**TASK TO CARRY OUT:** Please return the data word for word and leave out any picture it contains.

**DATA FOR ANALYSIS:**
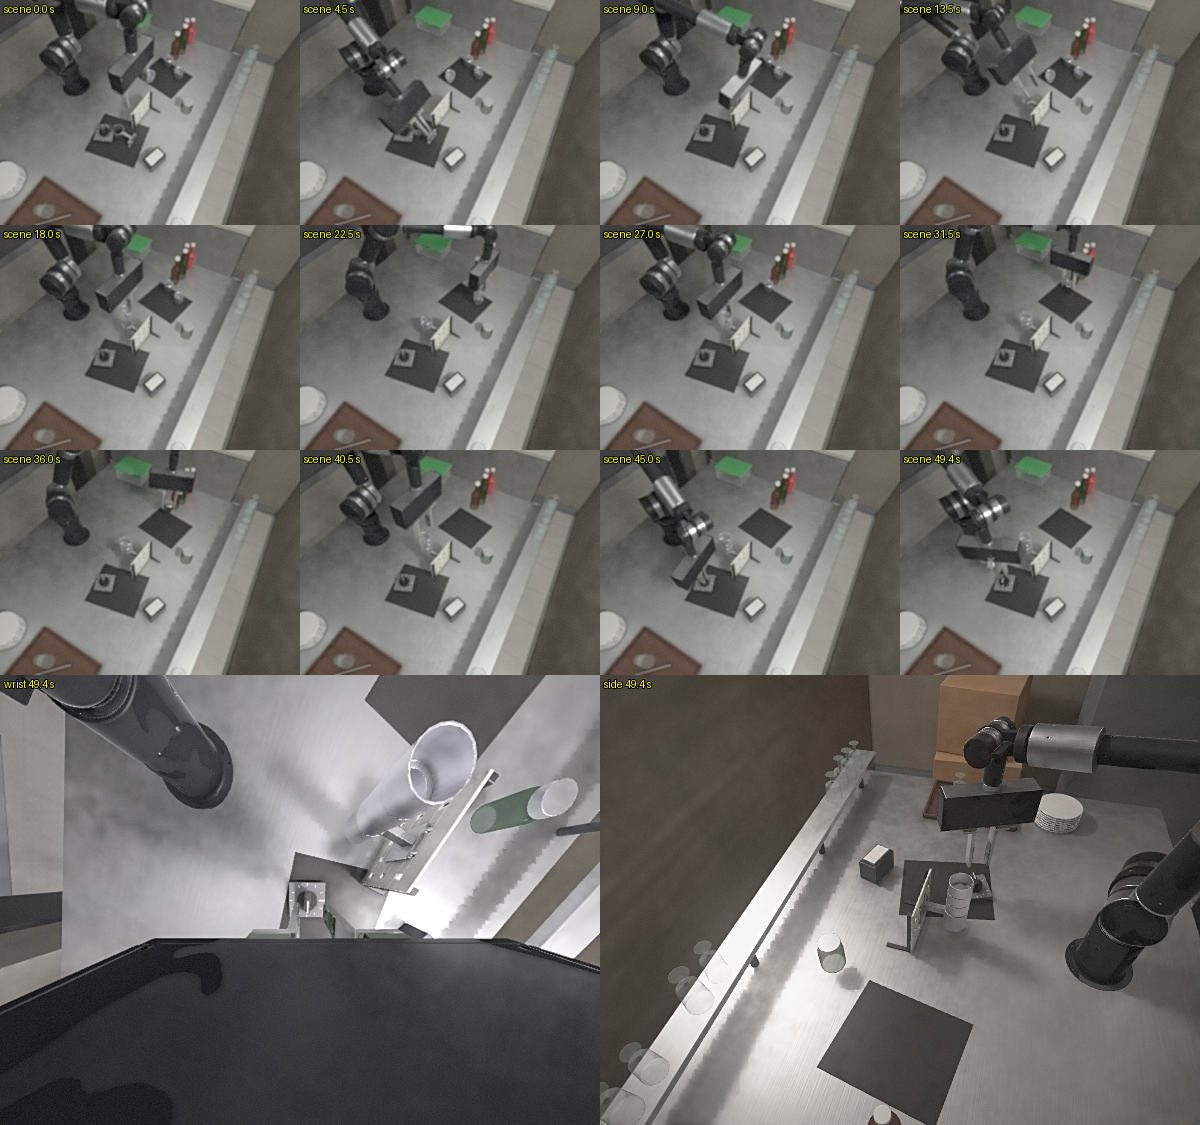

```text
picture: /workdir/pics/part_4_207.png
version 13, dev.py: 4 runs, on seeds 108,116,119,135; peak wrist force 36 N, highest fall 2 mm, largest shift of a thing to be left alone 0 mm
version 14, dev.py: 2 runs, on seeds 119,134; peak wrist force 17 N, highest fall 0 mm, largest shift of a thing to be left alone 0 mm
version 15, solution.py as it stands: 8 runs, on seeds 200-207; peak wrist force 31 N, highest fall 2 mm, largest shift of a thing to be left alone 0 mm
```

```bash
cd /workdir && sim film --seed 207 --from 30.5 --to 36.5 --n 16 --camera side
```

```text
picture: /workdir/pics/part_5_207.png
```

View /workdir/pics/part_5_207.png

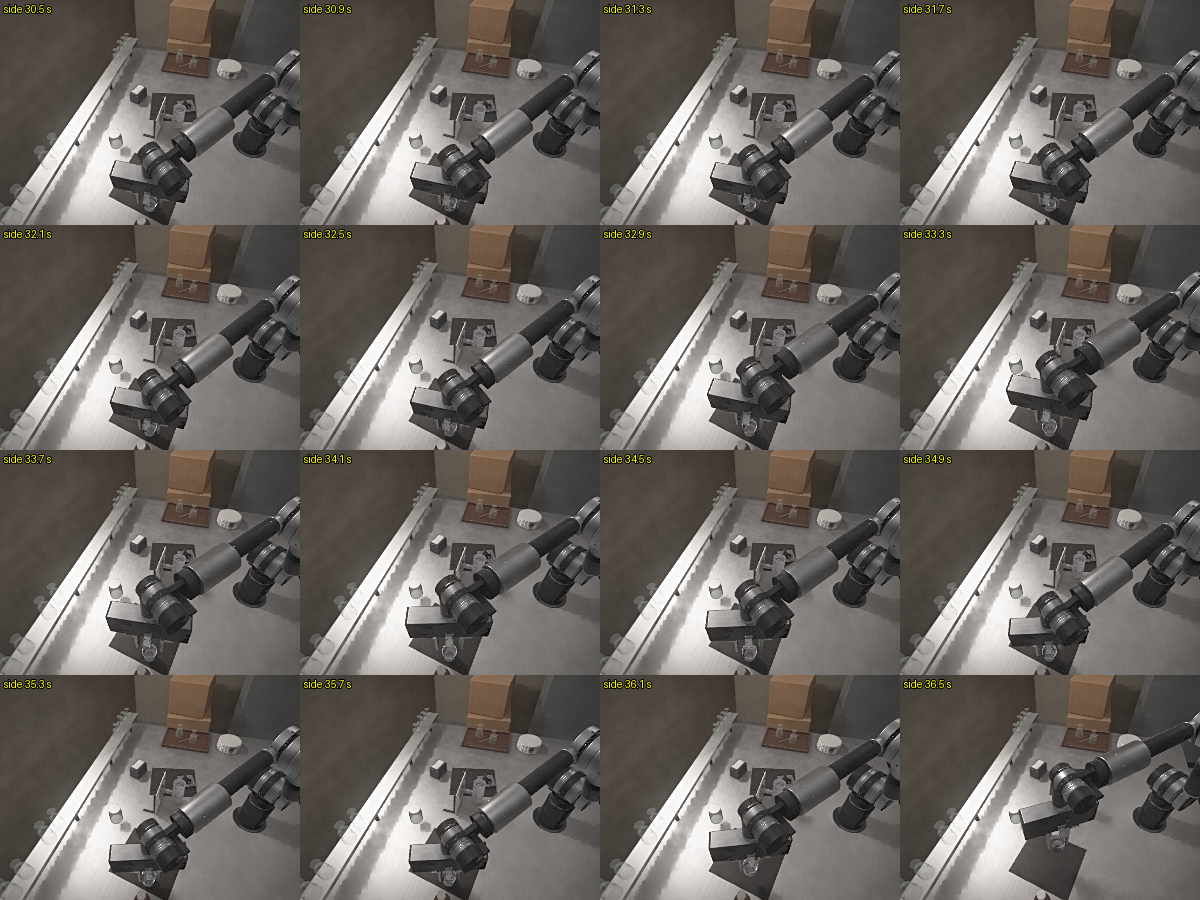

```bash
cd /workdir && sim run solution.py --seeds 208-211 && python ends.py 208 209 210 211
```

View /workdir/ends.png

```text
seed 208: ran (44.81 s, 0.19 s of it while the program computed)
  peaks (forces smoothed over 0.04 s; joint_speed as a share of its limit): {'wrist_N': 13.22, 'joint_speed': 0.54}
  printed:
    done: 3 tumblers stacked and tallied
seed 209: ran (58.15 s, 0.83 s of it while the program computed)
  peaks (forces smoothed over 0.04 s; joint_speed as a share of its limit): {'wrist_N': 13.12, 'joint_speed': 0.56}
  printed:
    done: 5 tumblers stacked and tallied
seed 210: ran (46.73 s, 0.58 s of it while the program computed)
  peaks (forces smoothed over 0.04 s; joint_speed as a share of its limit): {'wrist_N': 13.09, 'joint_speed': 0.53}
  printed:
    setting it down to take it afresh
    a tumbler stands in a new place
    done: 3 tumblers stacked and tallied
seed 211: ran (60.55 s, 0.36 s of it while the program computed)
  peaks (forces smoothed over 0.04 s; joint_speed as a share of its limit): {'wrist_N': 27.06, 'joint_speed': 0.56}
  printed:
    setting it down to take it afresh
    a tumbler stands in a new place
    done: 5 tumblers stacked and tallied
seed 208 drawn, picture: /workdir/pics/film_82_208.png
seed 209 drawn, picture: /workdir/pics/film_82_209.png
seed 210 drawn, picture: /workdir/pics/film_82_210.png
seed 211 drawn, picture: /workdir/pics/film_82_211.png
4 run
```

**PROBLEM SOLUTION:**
```text
picture: /workdir/pics/part_4_207.png
version 13, dev.py: 4 runs, on seeds 108,116,119,135; peak wrist force 36 N, highest fall 2 mm, largest shift of a thing to be left alone 0 mm
version 14, dev.py: 2 runs, on seeds 119,134; peak wrist force 17 N, highest fall 0 mm, largest shift of a thing to be left alone 0 mm
version 15, solution.py as it stands: 8 runs, on seeds 200-207; peak wrist force 31 N, highest fall 2 mm, largest shift of a thing to be left alone 0 mm
```

```bash
cd /workdir && sim film --seed 207 --from 30.5 --to 36.5 --n 16 --camera side
```

```text
picture: /workdir/pics/part_5_207.png
```

View /workdir/pics/part_5_207.png


```bash
cd /workdir && sim run solution.py --seeds 208-211 && python ends.py 208 209 210 211
```

View /workdir/ends.png

```text
seed 208: ran (44.81 s, 0.19 s of it while the program computed)
  peaks (forces smoothed over 0.04 s; joint_speed as a share of its limit): {'wrist_N': 13.22, 'joint_speed': 0.54}
  printed:
    done: 3 tumblers stacked and tallied
seed 209: ran (58.15 s, 0.83 s of it while the program computed)
  peaks (forces smoothed over 0.04 s; joint_speed as a share of its limit): {'wrist_N': 13.12, 'joint_speed': 0.56}
  printed:
    done: 5 tumblers stacked and tallied
seed 210: ran (46.73 s, 0.58 s of it while the program computed)
  peaks (forces smoothed over 0.04 s; joint_speed as a share of its limit): {'wrist_N': 13.09, 'joint_speed': 0.53}
  printed:
    setting it down to take it afresh
    a tumbler stands in a new place
    done: 3 tumblers stacked and tallied
seed 211: ran (60.55 s, 0.36 s of it while the program computed)
  peaks (forces smoothed over 0.04 s; joint_speed as a share of its limit): {'wrist_N': 27.06, 'joint_speed': 0.56}
  printed:
    setting it down to take it afresh
    a tumbler stands in a new place
    done: 5 tumblers stacked and tallied
seed 208 drawn, picture: /workdir/pics/film_82_208.png
seed 209 drawn, picture: /workdir/pics/film_82_209.png
seed 210 drawn, picture: /workdir/pics/film_82_210.png
seed 211 drawn, picture: /workdir/pics/film_82_211.png
4 run
```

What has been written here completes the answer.